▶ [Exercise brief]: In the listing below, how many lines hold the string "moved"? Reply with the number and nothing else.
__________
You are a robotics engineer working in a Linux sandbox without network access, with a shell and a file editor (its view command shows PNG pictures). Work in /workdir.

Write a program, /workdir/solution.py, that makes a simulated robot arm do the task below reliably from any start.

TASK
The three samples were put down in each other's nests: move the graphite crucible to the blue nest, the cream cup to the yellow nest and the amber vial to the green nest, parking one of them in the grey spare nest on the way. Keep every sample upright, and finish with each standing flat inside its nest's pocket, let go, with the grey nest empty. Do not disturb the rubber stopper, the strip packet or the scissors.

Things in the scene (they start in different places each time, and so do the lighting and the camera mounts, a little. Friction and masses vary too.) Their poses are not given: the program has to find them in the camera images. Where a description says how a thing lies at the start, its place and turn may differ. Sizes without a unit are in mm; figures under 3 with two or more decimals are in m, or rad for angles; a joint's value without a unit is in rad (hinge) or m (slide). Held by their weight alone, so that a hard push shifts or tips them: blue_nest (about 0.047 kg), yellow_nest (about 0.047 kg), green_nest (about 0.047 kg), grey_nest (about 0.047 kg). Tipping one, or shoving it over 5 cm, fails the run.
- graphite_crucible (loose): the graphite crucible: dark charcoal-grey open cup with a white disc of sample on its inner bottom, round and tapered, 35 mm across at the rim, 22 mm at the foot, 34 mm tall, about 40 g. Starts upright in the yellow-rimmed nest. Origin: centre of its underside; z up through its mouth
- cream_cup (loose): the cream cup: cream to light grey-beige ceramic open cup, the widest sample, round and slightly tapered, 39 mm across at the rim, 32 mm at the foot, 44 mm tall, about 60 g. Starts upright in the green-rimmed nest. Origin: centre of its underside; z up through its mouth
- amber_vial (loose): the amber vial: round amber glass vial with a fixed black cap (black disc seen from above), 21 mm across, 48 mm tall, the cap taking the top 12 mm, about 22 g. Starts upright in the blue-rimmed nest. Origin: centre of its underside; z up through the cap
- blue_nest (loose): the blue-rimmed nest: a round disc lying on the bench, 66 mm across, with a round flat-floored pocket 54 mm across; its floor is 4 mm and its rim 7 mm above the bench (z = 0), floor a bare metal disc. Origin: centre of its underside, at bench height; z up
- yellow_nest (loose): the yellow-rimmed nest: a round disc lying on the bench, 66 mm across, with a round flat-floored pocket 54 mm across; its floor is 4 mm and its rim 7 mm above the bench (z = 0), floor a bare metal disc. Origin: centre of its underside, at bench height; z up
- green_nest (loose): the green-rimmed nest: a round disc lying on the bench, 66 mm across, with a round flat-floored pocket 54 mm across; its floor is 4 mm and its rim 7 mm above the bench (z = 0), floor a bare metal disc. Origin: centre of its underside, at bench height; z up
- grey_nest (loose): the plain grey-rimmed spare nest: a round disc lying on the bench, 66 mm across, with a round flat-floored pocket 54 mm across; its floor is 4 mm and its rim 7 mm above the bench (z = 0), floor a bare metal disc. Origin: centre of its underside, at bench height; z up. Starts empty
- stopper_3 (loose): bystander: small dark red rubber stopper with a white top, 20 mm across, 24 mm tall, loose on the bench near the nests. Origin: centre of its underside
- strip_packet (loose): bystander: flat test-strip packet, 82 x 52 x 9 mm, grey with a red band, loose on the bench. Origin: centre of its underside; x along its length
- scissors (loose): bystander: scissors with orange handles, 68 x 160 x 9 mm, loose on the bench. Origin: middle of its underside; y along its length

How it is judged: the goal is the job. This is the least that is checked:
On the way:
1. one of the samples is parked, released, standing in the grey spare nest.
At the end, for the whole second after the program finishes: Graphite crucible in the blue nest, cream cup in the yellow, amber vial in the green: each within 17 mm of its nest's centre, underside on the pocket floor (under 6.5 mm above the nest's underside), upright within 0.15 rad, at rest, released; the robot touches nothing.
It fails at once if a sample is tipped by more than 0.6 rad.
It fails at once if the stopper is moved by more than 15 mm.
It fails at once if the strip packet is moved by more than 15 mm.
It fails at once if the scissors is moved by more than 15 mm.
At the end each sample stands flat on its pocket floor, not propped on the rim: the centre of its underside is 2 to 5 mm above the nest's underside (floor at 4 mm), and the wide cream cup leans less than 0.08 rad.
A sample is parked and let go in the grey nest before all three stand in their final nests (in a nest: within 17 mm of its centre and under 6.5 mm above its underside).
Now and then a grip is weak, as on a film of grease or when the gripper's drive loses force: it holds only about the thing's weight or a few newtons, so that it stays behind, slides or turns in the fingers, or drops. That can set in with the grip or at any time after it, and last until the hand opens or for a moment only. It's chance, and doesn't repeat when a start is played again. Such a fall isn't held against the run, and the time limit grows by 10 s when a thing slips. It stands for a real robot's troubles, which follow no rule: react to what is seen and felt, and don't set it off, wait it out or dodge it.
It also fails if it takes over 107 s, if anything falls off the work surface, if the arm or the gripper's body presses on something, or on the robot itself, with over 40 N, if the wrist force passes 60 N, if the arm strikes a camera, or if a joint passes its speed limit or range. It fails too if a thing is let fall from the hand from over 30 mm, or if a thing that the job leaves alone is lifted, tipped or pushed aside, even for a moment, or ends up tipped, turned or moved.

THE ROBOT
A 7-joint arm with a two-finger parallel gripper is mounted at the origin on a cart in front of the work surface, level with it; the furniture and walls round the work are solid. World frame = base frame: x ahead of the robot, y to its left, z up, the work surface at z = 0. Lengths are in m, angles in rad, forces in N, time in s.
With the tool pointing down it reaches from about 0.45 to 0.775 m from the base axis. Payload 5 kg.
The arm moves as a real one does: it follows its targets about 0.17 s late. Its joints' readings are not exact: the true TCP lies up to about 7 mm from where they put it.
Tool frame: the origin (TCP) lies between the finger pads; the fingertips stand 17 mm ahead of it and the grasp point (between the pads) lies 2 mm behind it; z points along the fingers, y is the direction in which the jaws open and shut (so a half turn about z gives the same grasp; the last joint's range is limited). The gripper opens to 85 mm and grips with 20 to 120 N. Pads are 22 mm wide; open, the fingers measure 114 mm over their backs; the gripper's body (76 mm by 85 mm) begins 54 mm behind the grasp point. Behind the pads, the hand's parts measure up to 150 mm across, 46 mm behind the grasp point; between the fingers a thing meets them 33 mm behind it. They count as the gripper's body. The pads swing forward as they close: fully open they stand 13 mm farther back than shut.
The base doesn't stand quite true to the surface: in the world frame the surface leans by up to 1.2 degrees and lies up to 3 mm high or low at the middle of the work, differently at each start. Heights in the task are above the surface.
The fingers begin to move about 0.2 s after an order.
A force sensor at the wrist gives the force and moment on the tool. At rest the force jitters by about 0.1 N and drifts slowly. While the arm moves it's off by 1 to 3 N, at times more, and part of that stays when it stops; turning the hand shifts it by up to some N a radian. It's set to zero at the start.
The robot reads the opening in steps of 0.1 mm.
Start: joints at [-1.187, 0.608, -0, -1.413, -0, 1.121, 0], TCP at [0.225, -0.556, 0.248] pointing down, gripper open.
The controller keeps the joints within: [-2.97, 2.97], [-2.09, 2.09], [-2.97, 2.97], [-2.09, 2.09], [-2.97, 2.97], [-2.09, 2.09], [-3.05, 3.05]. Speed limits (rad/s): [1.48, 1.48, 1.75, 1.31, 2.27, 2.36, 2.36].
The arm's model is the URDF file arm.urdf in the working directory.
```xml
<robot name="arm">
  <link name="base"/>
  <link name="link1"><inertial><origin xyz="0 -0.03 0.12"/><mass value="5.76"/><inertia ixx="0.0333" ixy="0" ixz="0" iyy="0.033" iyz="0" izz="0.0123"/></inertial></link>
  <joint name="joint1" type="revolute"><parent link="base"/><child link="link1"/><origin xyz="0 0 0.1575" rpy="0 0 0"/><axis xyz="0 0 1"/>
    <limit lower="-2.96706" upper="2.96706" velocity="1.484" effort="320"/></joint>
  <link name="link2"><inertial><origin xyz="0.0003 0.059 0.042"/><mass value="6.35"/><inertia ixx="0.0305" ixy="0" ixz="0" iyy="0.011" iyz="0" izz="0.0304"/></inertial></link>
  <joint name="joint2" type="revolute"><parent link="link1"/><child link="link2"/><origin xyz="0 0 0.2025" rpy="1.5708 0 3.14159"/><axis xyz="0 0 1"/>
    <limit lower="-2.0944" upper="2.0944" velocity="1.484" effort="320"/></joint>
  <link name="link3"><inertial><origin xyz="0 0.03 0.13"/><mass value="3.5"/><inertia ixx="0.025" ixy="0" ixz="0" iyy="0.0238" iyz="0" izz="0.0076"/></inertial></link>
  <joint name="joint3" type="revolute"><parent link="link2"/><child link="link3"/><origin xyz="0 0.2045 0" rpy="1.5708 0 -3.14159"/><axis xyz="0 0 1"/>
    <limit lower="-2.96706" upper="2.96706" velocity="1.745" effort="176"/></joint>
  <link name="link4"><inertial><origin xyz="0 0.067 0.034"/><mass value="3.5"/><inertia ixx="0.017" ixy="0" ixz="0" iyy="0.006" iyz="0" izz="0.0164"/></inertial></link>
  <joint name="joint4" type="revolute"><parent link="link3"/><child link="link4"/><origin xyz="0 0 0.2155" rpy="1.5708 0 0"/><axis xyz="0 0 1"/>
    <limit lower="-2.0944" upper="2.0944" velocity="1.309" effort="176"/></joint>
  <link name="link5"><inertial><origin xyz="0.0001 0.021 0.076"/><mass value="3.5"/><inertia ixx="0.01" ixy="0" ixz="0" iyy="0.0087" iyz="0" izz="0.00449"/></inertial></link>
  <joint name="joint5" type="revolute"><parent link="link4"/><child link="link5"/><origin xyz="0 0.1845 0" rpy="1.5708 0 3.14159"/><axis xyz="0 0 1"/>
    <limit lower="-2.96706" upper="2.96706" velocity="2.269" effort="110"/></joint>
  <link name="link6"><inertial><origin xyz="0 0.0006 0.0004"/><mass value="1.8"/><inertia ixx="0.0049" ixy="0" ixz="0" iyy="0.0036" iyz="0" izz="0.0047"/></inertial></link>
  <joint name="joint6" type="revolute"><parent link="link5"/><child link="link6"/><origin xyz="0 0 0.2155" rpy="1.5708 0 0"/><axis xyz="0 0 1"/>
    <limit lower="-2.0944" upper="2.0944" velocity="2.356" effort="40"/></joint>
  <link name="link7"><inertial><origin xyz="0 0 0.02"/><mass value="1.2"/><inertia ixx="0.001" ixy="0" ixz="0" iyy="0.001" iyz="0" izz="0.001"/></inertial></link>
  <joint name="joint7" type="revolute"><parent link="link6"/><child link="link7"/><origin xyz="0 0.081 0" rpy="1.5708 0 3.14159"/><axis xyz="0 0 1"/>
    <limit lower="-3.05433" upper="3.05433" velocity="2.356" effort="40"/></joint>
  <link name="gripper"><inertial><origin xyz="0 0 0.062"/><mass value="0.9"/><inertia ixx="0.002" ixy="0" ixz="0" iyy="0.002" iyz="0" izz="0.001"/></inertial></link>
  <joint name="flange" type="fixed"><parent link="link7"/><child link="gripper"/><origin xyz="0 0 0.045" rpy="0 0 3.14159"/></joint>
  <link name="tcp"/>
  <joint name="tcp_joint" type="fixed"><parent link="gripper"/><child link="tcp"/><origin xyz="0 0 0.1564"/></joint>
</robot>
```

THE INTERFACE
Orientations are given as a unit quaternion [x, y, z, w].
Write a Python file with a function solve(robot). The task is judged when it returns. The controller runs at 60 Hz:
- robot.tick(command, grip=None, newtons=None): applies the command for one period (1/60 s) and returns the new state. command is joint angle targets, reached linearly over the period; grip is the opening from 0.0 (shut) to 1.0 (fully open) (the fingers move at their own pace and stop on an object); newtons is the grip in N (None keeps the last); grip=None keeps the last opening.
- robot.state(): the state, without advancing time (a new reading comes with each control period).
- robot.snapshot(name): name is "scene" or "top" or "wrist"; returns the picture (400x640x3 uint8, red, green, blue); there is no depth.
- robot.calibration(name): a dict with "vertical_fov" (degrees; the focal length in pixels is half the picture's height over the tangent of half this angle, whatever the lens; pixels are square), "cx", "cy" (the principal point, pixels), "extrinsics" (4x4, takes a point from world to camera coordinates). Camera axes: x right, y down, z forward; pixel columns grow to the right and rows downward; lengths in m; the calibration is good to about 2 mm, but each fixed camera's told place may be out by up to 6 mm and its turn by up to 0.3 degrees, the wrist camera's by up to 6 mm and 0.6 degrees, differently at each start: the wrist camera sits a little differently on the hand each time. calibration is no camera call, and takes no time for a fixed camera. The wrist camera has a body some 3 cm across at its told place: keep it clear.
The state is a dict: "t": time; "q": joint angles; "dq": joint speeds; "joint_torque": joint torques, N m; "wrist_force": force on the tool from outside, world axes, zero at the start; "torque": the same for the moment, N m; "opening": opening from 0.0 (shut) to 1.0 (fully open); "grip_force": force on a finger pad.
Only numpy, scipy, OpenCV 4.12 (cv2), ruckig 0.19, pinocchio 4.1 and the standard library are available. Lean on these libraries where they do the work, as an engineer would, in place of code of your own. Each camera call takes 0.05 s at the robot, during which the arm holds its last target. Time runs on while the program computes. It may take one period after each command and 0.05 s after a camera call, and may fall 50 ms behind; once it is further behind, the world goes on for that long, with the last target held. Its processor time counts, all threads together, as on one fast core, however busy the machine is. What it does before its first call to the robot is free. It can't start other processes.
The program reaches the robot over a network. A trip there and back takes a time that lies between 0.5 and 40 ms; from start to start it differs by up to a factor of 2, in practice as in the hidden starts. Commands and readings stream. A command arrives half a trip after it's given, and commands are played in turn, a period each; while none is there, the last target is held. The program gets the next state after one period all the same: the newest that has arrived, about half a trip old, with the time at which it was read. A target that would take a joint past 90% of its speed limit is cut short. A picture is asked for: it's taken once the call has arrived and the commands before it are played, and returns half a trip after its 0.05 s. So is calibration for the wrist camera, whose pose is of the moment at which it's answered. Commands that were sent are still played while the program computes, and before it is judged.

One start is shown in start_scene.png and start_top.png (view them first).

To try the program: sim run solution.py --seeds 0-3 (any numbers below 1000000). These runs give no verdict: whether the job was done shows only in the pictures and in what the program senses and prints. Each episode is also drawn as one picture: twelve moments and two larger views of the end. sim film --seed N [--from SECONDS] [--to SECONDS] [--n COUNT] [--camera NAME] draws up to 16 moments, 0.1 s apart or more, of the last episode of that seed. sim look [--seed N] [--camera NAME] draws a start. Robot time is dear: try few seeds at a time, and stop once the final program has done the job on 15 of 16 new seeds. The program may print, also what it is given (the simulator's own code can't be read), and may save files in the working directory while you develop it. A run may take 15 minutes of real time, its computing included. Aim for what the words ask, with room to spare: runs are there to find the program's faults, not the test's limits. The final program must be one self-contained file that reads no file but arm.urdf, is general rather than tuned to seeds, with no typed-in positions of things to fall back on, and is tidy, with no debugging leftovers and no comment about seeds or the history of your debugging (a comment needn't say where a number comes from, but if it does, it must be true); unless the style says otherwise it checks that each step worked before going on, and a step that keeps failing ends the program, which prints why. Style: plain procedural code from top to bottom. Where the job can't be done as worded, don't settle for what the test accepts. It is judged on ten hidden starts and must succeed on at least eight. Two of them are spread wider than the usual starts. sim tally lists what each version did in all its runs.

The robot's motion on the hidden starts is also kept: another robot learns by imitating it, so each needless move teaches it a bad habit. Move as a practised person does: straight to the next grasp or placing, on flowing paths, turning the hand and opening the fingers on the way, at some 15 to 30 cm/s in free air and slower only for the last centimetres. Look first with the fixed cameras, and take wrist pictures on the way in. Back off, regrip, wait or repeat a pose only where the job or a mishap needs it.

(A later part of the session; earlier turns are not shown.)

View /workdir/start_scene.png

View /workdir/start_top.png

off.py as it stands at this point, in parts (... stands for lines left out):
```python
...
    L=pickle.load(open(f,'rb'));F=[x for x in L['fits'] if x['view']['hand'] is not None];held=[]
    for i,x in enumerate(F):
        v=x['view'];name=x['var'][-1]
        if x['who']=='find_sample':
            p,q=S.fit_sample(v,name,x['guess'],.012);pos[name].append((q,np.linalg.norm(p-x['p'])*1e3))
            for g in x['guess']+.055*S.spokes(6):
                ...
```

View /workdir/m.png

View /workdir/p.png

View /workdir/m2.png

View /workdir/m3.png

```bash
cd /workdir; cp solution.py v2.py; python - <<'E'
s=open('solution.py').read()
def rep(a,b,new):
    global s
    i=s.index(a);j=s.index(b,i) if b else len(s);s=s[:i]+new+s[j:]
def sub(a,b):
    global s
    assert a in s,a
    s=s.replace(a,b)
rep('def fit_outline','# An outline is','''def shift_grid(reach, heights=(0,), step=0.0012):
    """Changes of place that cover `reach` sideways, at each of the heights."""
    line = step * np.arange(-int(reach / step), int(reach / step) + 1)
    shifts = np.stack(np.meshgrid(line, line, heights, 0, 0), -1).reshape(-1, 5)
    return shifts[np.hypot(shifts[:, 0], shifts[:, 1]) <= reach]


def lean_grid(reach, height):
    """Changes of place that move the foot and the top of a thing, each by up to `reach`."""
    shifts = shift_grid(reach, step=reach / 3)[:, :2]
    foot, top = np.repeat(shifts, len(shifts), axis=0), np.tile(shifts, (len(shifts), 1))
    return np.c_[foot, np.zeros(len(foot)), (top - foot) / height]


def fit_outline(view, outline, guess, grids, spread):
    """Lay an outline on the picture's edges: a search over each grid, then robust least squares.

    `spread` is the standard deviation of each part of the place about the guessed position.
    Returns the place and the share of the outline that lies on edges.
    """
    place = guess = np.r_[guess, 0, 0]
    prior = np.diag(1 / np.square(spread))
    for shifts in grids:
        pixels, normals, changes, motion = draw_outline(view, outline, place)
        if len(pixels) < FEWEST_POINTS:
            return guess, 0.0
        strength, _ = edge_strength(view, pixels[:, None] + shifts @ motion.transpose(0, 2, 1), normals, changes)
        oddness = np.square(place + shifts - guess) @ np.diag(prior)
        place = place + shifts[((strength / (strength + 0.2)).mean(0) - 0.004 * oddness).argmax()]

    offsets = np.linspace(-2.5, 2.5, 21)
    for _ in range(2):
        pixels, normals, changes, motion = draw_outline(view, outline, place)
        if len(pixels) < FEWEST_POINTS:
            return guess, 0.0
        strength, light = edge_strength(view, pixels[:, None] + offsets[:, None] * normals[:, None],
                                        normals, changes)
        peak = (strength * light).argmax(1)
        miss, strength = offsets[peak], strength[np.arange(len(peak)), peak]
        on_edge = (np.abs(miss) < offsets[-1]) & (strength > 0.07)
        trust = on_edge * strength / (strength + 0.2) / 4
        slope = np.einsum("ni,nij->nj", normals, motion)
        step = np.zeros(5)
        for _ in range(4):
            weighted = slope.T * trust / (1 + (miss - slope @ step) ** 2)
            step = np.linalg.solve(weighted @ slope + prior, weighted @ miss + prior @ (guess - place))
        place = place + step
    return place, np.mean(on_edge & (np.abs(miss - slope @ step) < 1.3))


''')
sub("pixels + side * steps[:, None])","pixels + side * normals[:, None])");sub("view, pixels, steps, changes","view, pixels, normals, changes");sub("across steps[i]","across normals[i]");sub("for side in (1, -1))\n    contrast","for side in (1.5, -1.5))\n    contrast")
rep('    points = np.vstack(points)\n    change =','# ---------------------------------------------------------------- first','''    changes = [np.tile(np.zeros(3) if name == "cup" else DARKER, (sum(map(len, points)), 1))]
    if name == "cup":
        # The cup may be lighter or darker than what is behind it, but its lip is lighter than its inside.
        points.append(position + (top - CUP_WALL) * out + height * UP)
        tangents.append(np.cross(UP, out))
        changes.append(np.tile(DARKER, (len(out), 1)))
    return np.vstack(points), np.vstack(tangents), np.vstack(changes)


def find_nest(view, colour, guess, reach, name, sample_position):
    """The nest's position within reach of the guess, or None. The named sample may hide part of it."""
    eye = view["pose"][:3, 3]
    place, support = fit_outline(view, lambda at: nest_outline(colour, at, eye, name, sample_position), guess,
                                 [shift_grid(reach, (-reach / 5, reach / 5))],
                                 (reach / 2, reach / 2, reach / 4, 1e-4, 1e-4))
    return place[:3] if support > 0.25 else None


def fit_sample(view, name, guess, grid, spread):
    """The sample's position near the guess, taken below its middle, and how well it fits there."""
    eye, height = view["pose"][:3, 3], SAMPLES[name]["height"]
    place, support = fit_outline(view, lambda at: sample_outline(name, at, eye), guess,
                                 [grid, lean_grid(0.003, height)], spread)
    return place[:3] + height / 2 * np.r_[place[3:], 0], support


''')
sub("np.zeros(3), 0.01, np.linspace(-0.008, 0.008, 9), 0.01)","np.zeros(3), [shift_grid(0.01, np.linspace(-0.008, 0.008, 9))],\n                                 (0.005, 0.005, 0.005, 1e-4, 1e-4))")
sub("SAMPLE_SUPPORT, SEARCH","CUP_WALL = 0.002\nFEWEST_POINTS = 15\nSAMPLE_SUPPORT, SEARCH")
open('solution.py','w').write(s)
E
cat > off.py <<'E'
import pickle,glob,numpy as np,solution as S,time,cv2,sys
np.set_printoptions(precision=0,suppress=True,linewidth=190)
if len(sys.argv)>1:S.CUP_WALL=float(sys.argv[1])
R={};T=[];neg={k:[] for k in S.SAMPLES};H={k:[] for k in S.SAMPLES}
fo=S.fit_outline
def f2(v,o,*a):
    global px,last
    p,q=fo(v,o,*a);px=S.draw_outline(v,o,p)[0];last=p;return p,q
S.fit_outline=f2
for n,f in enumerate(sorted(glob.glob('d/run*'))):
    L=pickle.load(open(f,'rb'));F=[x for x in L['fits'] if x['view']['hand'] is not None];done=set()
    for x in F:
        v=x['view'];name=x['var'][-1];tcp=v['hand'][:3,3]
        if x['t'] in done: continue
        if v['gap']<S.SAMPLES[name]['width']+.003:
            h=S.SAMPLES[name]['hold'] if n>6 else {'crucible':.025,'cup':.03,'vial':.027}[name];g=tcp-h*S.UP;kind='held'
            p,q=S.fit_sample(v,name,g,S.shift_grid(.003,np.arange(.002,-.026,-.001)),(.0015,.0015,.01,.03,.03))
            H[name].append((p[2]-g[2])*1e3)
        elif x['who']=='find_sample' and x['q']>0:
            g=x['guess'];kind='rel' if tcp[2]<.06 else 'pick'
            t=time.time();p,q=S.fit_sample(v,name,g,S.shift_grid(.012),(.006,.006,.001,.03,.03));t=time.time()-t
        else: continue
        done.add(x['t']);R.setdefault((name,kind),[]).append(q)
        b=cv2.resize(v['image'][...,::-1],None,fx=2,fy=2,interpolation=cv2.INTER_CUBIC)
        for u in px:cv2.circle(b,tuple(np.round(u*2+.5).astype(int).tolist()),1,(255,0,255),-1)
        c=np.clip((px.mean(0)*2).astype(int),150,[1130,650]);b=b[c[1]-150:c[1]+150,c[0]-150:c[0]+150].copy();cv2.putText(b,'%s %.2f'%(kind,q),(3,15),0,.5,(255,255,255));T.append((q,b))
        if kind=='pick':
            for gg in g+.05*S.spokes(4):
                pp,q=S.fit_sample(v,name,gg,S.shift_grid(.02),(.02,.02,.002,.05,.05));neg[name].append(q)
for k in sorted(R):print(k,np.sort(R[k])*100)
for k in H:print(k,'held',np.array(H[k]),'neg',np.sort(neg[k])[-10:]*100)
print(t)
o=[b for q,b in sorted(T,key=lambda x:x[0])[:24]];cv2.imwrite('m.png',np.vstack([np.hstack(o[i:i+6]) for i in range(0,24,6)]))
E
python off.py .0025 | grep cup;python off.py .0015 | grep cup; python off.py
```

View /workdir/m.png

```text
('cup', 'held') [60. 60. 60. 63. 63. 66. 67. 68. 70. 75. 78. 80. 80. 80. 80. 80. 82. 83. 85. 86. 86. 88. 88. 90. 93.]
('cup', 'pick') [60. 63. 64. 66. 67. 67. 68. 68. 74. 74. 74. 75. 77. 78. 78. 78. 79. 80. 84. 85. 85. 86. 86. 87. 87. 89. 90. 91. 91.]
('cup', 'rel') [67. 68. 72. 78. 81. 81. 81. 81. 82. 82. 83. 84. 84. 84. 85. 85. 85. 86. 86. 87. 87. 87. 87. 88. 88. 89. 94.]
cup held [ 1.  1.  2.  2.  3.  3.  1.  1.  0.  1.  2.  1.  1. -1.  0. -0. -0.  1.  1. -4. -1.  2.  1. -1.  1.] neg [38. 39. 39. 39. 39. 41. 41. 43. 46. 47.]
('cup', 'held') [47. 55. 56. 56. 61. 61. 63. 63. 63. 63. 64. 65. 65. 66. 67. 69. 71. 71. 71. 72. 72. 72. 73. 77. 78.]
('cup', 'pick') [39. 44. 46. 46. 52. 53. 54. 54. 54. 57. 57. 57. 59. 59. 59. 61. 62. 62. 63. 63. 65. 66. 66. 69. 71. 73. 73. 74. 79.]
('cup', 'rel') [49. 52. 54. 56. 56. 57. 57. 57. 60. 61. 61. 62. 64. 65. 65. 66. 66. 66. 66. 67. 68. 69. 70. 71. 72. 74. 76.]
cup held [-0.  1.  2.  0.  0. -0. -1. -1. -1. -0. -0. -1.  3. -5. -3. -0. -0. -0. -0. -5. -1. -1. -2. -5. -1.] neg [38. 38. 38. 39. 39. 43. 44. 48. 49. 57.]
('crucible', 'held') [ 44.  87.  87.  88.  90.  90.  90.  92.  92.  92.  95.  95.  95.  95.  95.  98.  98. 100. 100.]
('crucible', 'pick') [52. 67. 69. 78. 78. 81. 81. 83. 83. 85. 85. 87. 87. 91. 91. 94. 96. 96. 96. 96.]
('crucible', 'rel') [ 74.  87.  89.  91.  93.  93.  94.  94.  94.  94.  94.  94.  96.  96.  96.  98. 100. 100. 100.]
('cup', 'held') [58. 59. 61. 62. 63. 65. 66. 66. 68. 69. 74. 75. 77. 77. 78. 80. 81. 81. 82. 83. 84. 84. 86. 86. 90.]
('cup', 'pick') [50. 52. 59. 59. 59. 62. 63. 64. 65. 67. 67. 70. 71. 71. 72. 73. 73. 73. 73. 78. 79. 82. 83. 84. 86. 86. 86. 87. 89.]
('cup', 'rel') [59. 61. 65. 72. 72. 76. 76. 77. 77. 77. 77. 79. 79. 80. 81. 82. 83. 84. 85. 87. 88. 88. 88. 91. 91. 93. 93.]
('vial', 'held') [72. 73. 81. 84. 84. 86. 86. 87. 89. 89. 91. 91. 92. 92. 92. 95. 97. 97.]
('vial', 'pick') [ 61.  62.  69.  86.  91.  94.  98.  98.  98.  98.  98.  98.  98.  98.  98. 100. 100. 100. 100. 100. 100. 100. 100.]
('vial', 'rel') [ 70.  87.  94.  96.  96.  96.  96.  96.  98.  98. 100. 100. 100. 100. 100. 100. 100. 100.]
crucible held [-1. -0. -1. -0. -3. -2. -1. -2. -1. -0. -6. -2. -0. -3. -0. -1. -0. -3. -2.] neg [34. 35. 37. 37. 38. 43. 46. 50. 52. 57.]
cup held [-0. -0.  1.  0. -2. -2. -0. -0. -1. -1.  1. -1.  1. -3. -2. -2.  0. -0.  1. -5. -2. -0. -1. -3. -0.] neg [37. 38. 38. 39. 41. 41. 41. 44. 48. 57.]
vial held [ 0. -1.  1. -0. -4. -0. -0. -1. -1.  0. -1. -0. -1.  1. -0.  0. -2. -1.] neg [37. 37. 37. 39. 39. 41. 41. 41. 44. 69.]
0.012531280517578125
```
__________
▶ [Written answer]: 4